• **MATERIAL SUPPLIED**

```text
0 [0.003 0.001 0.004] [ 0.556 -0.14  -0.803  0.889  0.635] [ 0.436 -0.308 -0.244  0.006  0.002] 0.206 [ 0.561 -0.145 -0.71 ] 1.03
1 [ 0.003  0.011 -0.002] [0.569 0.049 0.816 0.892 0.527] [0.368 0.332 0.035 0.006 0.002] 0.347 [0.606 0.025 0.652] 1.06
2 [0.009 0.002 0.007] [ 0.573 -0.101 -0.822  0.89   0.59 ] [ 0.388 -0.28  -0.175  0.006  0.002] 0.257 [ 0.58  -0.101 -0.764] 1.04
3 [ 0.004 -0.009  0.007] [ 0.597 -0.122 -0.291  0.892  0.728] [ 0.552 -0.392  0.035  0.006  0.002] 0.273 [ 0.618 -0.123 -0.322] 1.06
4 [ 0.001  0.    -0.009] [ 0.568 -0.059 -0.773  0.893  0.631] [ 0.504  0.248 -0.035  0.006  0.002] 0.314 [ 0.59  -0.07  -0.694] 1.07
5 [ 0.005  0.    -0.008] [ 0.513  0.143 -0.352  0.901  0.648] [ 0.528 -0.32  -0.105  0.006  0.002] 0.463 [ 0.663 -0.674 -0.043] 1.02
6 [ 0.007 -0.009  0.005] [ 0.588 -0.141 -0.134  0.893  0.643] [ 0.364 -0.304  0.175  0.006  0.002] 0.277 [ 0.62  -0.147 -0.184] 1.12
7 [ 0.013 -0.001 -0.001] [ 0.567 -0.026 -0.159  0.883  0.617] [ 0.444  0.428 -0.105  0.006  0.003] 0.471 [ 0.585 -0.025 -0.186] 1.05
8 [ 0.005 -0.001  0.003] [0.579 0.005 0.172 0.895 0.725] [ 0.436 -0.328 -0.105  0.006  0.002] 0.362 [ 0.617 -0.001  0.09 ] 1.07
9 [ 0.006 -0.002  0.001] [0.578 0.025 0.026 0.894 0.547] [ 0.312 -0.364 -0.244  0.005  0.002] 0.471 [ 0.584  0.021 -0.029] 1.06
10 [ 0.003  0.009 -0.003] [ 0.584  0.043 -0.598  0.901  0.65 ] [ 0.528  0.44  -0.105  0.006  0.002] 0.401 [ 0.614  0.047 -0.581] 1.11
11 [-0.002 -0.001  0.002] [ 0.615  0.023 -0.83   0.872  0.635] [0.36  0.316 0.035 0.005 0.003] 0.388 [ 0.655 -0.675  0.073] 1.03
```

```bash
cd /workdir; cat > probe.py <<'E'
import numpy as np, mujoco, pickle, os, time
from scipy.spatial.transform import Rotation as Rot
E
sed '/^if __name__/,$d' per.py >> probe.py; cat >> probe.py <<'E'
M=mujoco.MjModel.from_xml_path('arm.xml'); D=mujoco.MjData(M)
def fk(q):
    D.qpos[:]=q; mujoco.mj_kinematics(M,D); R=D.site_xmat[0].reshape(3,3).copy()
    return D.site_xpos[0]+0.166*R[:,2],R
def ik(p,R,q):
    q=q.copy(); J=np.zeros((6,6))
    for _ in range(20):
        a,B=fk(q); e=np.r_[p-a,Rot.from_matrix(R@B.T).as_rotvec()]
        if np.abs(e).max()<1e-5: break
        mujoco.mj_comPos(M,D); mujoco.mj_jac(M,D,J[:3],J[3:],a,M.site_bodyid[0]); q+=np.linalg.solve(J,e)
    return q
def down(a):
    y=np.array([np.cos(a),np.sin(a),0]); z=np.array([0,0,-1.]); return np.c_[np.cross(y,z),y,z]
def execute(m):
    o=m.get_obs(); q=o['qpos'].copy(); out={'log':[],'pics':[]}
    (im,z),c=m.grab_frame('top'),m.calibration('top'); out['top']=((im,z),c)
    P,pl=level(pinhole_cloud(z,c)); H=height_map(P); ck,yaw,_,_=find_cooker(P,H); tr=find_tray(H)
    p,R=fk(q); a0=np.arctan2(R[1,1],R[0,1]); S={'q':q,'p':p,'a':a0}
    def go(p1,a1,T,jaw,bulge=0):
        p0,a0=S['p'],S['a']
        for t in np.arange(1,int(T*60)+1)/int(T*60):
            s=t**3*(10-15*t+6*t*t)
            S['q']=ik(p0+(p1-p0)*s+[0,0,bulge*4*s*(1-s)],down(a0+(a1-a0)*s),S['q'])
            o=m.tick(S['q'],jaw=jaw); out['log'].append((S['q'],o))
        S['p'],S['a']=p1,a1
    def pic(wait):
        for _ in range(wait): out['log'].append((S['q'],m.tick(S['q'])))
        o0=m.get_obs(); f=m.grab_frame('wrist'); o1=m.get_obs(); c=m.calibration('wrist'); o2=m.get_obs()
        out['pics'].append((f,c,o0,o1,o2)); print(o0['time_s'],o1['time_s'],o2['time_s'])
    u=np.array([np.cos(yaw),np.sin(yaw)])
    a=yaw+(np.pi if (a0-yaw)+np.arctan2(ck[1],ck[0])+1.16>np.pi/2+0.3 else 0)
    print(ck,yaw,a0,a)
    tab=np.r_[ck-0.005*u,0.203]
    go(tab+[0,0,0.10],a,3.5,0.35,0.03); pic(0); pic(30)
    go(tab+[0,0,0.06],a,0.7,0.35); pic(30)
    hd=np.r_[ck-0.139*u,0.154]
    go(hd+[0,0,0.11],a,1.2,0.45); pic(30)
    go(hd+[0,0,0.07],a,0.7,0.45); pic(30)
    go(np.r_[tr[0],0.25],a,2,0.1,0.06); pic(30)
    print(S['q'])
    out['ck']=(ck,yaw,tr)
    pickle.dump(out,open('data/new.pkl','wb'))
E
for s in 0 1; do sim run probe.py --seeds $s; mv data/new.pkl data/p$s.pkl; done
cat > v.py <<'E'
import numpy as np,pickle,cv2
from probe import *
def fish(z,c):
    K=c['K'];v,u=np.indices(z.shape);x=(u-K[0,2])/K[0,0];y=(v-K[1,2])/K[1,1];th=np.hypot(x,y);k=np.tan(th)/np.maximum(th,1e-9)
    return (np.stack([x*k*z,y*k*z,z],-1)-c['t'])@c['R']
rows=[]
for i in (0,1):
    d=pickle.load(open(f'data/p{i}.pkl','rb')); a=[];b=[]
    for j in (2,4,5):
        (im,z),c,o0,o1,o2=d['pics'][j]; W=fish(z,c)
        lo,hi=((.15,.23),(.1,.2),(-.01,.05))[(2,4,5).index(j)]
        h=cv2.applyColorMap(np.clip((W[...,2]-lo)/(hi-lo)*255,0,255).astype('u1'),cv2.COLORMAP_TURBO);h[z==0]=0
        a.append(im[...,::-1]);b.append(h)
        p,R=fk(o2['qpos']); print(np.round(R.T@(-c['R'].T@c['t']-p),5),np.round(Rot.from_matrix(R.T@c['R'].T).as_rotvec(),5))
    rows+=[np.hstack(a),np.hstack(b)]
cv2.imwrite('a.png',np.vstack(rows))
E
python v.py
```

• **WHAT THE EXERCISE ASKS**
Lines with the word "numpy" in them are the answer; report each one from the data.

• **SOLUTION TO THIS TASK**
import numpy as np, mujoco, pickle, os, time
import numpy as np,pickle,cv2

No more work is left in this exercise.